The performance of the method was verified using the MIT–BIH NSR and Fantasia databases. The results from the MIT–BIH NSR database showed that it had a sensitivity, positive predictivity rate, detection error rate, and accuracy of 99.998, 99.999, 0.003, and 99.996%, respectively. Meanwhile, the Fantasia database showed that it had a sensitivity, positive predictivity rate, detection error rate, and accuracy of 99.957, 99.991, 0.053, and 99.947%, respectively. The Fantasia database showed poorer results than the MIT–BIH NSR database because the proposed method failed to recognize the typical waveform that sometimes occurred in the database annotated as beats (
Figure 7).
Figure 8 demonstrates a real example of the effect of R peak misdetection from the proposed method compared to the actual R peaks during HRV analysis. The misdetection occurred once in MIT–BIH NSR database record #19830 from 2670 s to 2700 s. We used a windows length of 30 s to show the difference of the HRV analysis with a single misdetection compared to that with no misdetection in the HRV frequency domain analysis. The misdetection greatly changed the frequency component compared to the actual NN interval without misdetection. Hence, the misdetection of the R peaks must be minimized in the HRV analysis.
The method needed 33.6 and 38.5 ns processing time per sample when tested with the MIT–BIH NSR and Fantasia databases, respectively.

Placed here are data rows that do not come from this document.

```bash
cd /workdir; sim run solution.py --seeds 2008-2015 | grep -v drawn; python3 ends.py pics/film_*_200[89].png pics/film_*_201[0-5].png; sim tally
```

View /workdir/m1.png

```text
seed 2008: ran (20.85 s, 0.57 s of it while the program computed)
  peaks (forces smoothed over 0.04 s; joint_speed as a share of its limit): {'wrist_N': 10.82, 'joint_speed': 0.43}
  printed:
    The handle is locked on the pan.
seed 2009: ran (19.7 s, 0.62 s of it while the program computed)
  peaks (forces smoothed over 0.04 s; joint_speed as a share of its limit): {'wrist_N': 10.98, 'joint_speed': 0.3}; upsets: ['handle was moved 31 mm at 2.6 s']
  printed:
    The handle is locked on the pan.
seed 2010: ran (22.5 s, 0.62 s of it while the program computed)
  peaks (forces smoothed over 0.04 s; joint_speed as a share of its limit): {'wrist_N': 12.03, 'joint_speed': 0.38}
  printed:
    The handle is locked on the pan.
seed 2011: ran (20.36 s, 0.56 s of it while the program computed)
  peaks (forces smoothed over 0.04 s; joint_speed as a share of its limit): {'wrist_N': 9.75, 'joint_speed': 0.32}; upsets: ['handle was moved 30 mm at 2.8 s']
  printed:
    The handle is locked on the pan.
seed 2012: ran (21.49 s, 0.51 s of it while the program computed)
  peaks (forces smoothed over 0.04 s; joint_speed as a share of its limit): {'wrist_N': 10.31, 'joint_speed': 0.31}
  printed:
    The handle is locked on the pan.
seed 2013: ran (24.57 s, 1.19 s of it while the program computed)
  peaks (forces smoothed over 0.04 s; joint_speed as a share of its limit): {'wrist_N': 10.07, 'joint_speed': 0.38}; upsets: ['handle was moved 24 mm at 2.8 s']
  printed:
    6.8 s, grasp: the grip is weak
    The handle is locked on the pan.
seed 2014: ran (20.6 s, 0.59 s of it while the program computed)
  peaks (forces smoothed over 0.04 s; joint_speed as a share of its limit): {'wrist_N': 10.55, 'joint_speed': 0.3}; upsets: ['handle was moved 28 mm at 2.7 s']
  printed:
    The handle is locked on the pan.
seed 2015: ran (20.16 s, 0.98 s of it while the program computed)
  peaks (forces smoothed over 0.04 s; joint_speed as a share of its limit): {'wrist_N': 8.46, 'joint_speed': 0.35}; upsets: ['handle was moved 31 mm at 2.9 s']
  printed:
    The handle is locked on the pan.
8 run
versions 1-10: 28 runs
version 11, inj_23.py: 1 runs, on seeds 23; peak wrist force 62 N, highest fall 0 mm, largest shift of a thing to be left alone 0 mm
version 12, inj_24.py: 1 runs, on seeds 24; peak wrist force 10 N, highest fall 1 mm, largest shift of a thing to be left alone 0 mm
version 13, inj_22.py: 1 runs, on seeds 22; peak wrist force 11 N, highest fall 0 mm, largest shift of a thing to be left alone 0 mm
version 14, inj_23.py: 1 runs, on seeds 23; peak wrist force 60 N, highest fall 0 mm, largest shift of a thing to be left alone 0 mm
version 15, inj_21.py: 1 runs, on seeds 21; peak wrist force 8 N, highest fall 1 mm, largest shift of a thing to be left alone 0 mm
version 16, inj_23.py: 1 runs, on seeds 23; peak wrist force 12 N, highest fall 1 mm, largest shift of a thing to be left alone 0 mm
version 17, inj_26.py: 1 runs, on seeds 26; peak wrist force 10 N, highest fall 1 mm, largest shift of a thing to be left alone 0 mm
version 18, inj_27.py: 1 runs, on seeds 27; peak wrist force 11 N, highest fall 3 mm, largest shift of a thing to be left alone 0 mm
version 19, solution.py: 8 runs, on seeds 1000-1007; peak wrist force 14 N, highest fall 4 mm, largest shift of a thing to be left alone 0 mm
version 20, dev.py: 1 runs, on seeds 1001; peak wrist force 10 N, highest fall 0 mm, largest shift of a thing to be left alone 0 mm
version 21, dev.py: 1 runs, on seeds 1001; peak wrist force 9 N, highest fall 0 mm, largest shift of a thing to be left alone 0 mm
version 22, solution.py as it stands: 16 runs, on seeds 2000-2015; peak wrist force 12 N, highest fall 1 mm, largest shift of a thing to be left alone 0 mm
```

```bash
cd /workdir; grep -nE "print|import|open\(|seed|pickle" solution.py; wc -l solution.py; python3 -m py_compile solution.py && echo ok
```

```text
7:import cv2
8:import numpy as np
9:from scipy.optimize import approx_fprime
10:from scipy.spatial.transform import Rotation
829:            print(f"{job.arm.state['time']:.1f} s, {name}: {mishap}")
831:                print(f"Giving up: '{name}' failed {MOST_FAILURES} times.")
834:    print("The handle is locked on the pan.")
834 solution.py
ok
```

The records needed different processing times, but were evaluated with the same duration. Although the computation time needed in the preprocessing stage was proportional to the number n of data points, it had variations related to noise. In fact, a change in the signal slope can lead to a different branch in the preprocessing algorithm, which has a slightly different processing time compared to other branches.
The preprocessing stage resulted in m data points for the next stage, where m was lower than n. The computation time needed by the automata in the recognition stage was proportional to m. When evaluated with the MIT–BIH NSR and Fantasia databases, the average time needed for the preprocessing stage was approximately 86% of the total processing time, whereas the average of recognition stage needed approximately 14% of the total processing time. This observation confirmed that the preprocessing method reduced the time needed for the recognition of the R peaks. As a comparison, other methods use cascading FIR filters, each with a computation time of (m × n), where m is the kernel size and n is the data size. Such filters result in n data points for the next stage, followed by a relatively complex algorithm for R peak detection. A faster processing time means that the proposed method can be implemented on a more limited processor when compared to other methods.
The proposed R peak detection method was designed to exclusively measure the normal RR interval (or NN interval) for HRV analysis. Hence, using this method to detect arrhythmic beats presents limitations, especially when a negative deflection of the QRS complex occurs. Any improvement for recognizing all types of beat would, therefore, be challenging. As mentioned earlier, using other details to classify types of arrhythmias would be possible in future works because we preserved many ECG signal features during the preprocessing stage.